Monday, August 25, 2014

bic lighters

have i ever mentioned how much i hate the bic lighter child proof ring? last night i decided to get a new lighter ready for action and of course this meant removing the child resistant metal band. in the past i've had difficulty with this so i first went to you tube for directions. i watched a few of them just to make sure i was on the right track and sure enough, i fucked up the first lighter i tried to activate. there was one more left in the package so it took a lot of courage to try and remove the ring on the last little soldier. it took several tries but i was able to do it. lucky me. out of the package of 6 lighters, i'll bet i fucked up 3 of them. i made a vow last night to never again buy a bic lighter. (or swallow my pride and get sonny to deal with the safety ring.) how pathetic is that, asking your kid to deal with a child safety device.

on the plus side, i repaired a toilet. a certain member of our household broke the flush lever so it was off the hardware store. there was a large assortment of flush levers and i opted for the more expensive model with a chrome handle and metal bar thinking i'd win the respect of everyone involved but the son of a bitch wasn't a snug fit in the tank hole so i had to drive back to hardware store and exchange it. the dumb fuck who had the house before us had a crappy string attaching the old lever to valve on the bottom of the tank so i also bought a chain. after several adjustments to get the chain the proper length, the dirty job was done. a new flush lever; if that isn't nice, what is?

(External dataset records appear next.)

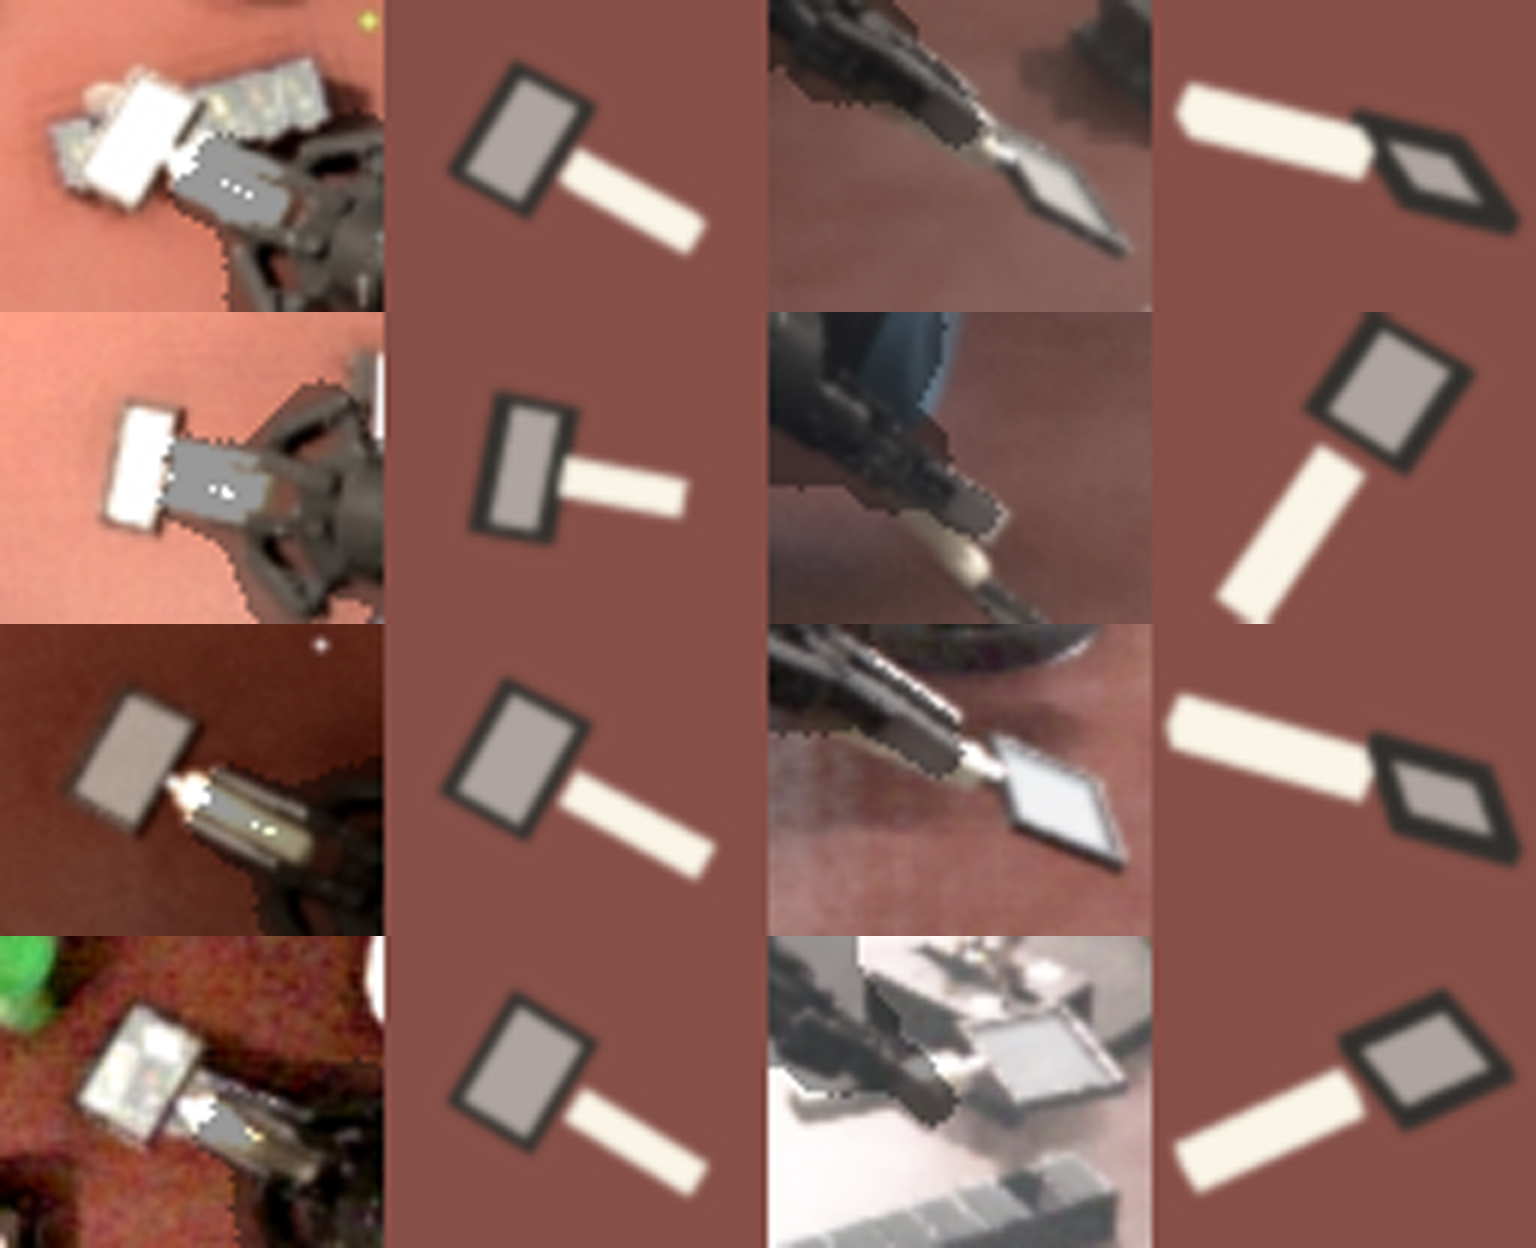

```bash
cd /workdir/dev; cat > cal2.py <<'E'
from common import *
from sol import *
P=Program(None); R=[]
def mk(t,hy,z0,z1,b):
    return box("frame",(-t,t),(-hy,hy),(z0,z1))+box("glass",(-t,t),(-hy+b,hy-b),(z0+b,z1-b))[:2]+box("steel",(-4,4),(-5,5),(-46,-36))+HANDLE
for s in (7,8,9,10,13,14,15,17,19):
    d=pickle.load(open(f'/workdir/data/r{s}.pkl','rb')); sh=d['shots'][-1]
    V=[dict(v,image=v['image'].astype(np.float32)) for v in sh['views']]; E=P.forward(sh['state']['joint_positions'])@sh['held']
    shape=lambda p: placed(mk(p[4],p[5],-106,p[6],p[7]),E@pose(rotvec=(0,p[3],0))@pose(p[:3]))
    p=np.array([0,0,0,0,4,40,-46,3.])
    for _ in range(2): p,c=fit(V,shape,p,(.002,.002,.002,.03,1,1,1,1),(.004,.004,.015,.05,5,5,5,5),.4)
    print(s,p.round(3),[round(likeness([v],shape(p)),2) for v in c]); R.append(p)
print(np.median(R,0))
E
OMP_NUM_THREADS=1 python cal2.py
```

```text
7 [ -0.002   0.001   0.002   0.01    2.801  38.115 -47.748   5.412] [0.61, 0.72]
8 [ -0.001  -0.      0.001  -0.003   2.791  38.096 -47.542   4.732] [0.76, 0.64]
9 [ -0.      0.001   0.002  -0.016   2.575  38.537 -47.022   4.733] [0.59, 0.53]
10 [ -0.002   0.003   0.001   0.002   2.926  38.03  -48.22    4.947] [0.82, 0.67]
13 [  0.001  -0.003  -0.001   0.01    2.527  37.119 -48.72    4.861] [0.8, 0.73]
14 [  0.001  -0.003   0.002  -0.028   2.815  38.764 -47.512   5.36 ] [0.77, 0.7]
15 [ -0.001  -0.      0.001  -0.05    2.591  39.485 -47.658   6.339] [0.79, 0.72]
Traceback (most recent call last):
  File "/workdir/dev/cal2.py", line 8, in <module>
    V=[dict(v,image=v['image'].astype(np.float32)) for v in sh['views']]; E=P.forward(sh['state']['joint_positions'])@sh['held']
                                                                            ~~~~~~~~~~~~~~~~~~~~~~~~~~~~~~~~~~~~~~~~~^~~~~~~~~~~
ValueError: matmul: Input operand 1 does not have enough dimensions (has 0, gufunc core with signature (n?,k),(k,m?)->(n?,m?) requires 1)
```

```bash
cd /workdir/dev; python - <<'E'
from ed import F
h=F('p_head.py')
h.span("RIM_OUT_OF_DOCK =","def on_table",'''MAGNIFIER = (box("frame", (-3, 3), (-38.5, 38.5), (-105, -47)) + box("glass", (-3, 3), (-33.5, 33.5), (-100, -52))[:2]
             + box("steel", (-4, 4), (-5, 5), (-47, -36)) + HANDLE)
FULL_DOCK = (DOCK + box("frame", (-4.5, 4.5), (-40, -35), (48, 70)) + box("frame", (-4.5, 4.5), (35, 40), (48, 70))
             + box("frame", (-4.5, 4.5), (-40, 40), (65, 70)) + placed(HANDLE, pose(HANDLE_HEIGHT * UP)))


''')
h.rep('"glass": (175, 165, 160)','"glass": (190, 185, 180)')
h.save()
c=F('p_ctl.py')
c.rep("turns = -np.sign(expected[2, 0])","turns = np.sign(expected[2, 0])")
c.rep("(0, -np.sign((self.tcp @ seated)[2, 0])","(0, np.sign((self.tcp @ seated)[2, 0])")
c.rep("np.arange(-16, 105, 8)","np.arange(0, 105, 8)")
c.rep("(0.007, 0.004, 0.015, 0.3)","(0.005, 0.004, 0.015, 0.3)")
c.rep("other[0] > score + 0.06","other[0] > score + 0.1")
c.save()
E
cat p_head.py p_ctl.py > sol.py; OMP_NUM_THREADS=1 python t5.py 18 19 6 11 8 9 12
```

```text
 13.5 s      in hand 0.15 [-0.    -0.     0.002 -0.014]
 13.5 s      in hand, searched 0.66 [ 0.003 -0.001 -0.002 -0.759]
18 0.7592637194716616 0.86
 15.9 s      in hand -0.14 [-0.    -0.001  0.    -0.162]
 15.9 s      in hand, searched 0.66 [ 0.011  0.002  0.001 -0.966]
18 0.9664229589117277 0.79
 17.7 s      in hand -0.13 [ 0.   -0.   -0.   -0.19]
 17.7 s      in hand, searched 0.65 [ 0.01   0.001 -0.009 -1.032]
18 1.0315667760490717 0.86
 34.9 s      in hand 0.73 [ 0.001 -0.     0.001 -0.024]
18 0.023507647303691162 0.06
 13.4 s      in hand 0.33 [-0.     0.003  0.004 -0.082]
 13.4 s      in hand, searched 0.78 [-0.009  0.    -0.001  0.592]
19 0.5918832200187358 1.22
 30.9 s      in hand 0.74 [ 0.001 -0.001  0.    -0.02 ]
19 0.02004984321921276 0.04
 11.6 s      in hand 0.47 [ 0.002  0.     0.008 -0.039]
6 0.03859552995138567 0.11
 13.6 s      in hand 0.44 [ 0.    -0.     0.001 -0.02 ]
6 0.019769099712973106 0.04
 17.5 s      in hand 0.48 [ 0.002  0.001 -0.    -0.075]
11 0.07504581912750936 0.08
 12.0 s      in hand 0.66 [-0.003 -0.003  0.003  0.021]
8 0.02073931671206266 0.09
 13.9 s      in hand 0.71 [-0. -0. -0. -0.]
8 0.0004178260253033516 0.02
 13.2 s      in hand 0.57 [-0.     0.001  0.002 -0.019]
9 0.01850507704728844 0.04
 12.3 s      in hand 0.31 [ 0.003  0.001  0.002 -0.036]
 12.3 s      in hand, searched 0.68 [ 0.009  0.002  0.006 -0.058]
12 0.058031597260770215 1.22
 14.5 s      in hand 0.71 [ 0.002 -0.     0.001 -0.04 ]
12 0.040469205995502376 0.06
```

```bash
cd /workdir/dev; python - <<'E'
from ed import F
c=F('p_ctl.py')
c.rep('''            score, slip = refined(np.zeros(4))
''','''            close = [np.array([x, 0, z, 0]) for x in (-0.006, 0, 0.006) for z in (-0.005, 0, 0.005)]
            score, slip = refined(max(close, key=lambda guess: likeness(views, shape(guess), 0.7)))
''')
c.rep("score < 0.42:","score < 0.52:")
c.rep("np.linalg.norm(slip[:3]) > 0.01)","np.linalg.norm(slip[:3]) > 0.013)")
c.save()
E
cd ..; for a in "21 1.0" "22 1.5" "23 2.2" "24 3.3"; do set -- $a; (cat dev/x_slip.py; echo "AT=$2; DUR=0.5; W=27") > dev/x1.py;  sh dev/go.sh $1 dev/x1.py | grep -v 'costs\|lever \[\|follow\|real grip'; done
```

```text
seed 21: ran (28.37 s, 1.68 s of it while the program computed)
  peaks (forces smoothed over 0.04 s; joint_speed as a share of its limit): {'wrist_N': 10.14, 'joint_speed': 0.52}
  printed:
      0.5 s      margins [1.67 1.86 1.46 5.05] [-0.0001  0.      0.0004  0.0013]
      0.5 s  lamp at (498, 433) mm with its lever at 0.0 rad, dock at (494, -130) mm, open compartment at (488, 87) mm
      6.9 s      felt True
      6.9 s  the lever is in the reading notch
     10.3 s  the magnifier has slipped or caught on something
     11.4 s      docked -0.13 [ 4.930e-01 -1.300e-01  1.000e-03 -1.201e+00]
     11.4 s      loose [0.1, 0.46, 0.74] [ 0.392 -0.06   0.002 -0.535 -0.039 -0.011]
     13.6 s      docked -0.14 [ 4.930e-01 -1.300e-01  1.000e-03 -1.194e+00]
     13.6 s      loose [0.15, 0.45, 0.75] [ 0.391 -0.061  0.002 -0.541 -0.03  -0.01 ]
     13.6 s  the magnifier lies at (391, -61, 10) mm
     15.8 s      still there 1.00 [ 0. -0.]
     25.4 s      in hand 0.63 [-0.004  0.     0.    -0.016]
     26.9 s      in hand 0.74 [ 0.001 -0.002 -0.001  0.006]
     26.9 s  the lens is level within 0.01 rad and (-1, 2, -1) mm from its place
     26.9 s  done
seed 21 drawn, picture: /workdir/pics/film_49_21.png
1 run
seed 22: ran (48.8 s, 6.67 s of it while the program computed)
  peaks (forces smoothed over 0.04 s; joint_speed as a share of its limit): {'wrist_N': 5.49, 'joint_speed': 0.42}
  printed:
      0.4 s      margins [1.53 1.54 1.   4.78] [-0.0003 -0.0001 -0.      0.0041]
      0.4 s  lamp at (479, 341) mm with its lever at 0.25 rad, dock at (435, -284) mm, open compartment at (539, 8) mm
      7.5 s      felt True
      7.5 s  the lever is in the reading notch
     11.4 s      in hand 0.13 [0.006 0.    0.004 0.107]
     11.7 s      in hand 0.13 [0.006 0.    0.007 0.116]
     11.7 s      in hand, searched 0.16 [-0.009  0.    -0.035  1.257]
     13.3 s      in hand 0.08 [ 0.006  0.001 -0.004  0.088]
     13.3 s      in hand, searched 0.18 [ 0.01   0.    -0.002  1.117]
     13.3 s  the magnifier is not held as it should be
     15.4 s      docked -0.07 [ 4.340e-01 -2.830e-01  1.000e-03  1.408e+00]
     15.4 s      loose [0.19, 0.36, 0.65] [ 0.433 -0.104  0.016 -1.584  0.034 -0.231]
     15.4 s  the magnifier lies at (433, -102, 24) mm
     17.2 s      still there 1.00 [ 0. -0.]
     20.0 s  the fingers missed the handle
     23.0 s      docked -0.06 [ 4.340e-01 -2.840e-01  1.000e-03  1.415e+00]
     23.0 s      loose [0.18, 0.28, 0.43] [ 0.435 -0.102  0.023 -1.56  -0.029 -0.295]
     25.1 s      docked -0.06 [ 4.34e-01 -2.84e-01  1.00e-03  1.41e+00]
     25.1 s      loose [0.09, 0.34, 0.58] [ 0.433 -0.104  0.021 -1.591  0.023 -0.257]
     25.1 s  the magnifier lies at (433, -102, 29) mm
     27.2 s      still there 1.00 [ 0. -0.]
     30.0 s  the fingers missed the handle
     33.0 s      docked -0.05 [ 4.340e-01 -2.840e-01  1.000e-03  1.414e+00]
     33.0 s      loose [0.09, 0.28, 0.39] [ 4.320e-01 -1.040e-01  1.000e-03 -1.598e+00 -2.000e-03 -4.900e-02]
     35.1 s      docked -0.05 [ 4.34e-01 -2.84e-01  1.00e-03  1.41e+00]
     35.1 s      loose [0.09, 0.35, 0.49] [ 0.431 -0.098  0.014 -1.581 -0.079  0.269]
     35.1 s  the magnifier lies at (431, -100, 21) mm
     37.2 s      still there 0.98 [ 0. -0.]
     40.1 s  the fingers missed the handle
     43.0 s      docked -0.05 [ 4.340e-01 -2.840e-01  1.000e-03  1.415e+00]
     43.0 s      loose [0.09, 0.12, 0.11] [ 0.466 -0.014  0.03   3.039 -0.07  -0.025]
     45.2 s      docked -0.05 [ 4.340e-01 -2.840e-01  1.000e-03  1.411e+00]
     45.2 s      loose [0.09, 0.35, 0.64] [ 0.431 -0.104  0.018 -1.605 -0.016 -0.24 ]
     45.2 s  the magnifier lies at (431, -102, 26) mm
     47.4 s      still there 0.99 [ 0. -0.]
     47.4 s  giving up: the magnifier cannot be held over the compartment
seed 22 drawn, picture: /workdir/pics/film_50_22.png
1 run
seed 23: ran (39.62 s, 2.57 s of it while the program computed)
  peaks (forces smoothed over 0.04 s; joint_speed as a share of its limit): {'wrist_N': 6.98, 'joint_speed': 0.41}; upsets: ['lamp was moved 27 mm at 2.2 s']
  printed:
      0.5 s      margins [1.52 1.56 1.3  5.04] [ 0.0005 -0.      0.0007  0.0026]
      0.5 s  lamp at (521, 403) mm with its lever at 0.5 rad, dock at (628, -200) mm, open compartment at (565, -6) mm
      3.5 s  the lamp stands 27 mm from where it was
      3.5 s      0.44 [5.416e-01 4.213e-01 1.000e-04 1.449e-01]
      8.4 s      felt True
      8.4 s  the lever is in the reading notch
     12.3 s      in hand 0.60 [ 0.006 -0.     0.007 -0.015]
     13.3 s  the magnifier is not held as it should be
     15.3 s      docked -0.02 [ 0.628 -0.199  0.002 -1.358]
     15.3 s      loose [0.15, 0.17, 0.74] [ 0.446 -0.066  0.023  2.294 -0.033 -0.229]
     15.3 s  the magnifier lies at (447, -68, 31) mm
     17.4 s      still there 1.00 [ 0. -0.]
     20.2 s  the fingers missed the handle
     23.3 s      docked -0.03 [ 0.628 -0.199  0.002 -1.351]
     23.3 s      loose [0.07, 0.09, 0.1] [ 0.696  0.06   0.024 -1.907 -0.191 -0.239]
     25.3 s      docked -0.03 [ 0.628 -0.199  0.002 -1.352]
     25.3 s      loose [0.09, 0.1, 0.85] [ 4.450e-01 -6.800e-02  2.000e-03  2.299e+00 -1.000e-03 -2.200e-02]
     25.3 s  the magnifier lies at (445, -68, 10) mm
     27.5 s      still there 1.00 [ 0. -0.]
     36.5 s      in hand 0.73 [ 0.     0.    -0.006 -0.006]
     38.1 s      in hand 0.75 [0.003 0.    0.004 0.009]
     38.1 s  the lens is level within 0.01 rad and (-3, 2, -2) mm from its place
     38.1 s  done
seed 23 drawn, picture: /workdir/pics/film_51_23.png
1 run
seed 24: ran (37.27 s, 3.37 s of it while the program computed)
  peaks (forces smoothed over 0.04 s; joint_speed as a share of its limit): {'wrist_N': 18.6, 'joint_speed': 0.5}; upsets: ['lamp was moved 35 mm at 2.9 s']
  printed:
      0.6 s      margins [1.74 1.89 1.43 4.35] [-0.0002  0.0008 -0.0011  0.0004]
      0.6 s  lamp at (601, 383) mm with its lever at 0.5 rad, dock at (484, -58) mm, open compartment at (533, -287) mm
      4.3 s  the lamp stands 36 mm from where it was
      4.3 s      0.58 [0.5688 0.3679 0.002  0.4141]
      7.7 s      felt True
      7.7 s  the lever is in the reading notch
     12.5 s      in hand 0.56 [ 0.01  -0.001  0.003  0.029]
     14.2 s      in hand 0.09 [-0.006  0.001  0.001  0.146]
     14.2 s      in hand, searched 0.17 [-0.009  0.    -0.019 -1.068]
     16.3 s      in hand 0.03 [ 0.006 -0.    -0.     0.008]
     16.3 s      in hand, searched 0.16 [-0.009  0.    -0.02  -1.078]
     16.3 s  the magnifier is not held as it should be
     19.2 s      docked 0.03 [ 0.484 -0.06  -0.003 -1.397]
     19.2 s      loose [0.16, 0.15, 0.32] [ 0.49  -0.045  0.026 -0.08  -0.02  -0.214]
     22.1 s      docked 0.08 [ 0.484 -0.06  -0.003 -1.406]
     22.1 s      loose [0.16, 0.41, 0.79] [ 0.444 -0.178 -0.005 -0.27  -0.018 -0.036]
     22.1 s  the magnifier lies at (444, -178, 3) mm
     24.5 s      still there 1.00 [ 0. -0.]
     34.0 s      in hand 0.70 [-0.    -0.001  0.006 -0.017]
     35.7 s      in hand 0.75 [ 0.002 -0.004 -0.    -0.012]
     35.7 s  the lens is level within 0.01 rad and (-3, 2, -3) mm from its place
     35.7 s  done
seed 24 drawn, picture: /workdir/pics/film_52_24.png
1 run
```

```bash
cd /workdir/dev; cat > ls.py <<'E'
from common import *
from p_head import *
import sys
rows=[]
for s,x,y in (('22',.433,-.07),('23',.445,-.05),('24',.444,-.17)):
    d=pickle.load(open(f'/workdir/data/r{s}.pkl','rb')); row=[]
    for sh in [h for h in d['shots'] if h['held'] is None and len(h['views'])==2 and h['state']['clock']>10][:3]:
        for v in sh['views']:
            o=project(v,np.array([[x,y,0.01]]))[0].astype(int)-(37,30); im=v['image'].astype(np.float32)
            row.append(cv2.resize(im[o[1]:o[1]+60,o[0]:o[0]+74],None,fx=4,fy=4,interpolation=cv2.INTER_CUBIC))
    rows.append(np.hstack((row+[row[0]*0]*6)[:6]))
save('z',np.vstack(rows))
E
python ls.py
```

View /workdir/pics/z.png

i love you sons of bitches.

Tuesday, August 19, 2014

the future or a case for mulder and scully

i was all set to drone on and on about riots, looting, dead negroes, dead palestinians (tunnel dwelling ferrets), dead comedians or benevolent corporations when a story about BIRDS SPONTANEOUSLY COMBUSTING caught my eye. this seems to be right out of the x files and as even a casual reader can tell you, i want to believe.

Ivanpah’s Land Footprint is a real cool article giving a cursory look at the promising future of solar energy and the potential side effects such as birds flaming out in mid air. it made me smile when i read that the solar energy boys spent $56,000,000.00 relocating desert tortoises. i wouldn't expect anything less from the google boys. when google decides to do something, they do it right!

we humans seem to be at our best when the pressure is on. or to put it another way, we do fuck all until the crisis hits. the herd may get culled and the passengers on the bus may get kicked off but in the long run we'll be just fine despite the fact that most of us are fucking morons without a fucking clue how to separate the wheat from the chaff. if you don't believe me, go to facebook and observe all the lemmings tossing their privacy off a cliff. half the people on facebook will curse obama for incinerating the birds while the other half will credit obama for inventing solar power and saving the planet.

in summation: solar power good, relocating tortoises good, facebook bad. as for humans, we'll survive in spite of ourselves.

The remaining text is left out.